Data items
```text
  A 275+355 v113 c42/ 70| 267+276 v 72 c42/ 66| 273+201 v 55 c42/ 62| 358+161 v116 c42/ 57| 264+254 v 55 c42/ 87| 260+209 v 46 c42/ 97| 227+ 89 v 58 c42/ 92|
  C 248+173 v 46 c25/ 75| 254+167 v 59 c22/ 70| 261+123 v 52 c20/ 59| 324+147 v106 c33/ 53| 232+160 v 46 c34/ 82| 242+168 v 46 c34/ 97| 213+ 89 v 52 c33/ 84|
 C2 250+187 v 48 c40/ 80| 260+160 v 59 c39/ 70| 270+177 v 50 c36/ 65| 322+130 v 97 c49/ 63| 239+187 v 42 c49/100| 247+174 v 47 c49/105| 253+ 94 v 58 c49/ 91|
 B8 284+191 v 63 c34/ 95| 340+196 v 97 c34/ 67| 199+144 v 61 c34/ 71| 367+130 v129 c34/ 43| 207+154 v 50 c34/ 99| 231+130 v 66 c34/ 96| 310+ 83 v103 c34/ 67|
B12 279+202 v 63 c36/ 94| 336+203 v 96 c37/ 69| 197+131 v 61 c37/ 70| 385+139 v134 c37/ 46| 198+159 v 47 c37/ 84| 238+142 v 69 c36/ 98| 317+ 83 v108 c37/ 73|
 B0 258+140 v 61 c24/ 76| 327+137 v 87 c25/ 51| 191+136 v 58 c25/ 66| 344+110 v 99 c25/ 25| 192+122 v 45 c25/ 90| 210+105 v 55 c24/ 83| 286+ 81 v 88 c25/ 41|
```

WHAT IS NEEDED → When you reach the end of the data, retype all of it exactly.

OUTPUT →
```text
  A 275+355 v113 c42/ 70| 267+276 v 72 c42/ 66| 273+201 v 55 c42/ 62| 358+161 v116 c42/ 57| 264+254 v 55 c42/ 87| 260+209 v 46 c42/ 97| 227+ 89 v 58 c42/ 92|
  C 248+173 v 46 c25/ 75| 254+167 v 59 c22/ 70| 261+123 v 52 c20/ 59| 324+147 v106 c33/ 53| 232+160 v 46 c34/ 82| 242+168 v 46 c34/ 97| 213+ 89 v 52 c33/ 84|
 C2 250+187 v 48 c40/ 80| 260+160 v 59 c39/ 70| 270+177 v 50 c36/ 65| 322+130 v 97 c49/ 63| 239+187 v 42 c49/100| 247+174 v 47 c49/105| 253+ 94 v 58 c49/ 91|
 B8 284+191 v 63 c34/ 95| 340+196 v 97 c34/ 67| 199+144 v 61 c34/ 71| 367+130 v129 c34/ 43| 207+154 v 50 c34/ 99| 231+130 v 66 c34/ 96| 310+ 83 v103 c34/ 67|
B12 279+202 v 63 c36/ 94| 336+203 v 96 c37/ 69| 197+131 v 61 c37/ 70| 385+139 v134 c37/ 46| 198+159 v 47 c37/ 84| 238+142 v 69 c36/ 98| 317+ 83 v108 c37/ 73|
 B0 258+140 v 61 c24/ 76| 327+137 v 87 c25/ 51| 191+136 v 58 c25/ 66| 344+110 v 99 c25/ 25| 192+122 v 45 c25/ 90| 210+105 v 55 c24/ 83| 286+ 81 v 88 c25/ 41|
```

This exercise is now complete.